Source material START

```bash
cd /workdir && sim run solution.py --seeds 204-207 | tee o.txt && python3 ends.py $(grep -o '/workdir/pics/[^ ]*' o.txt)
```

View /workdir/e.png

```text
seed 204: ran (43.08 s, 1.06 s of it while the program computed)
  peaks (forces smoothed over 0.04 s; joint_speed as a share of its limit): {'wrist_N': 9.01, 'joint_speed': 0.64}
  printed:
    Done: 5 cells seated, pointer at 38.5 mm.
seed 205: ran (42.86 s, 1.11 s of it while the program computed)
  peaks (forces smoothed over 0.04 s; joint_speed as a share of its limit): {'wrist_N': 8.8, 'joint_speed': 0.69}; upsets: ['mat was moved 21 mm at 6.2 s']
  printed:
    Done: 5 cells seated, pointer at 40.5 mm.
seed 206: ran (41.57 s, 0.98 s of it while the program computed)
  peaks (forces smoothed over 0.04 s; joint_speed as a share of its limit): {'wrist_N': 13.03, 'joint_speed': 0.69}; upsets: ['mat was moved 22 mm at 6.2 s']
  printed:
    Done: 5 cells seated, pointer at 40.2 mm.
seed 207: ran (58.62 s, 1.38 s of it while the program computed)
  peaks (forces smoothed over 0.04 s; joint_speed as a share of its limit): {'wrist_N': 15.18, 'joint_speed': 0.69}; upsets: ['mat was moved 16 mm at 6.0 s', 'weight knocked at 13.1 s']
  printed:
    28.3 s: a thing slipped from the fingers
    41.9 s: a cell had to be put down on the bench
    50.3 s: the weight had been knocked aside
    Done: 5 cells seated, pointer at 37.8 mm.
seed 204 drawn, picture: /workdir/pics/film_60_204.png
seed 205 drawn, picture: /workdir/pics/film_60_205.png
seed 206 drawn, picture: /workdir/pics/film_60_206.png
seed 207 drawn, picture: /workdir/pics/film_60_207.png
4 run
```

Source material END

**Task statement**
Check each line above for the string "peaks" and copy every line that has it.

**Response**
  peaks (forces smoothed over 0.04 s; joint_speed as a share of its limit): {'wrist_N': 9.01, 'joint_speed': 0.64}
  peaks (forces smoothed over 0.04 s; joint_speed as a share of its limit): {'wrist_N': 8.8, 'joint_speed': 0.69}; upsets: ['mat was moved 21 mm at 6.2 s']
  peaks (forces smoothed over 0.04 s; joint_speed as a share of its limit): {'wrist_N': 13.03, 'joint_speed': 0.69}; upsets: ['mat was moved 22 mm at 6.2 s']
  peaks (forces smoothed over 0.04 s; joint_speed as a share of its limit): {'wrist_N': 15.18, 'joint_speed': 0.69}; upsets: ['mat was moved 16 mm at 6.0 s', 'weight knocked at 13.1 s']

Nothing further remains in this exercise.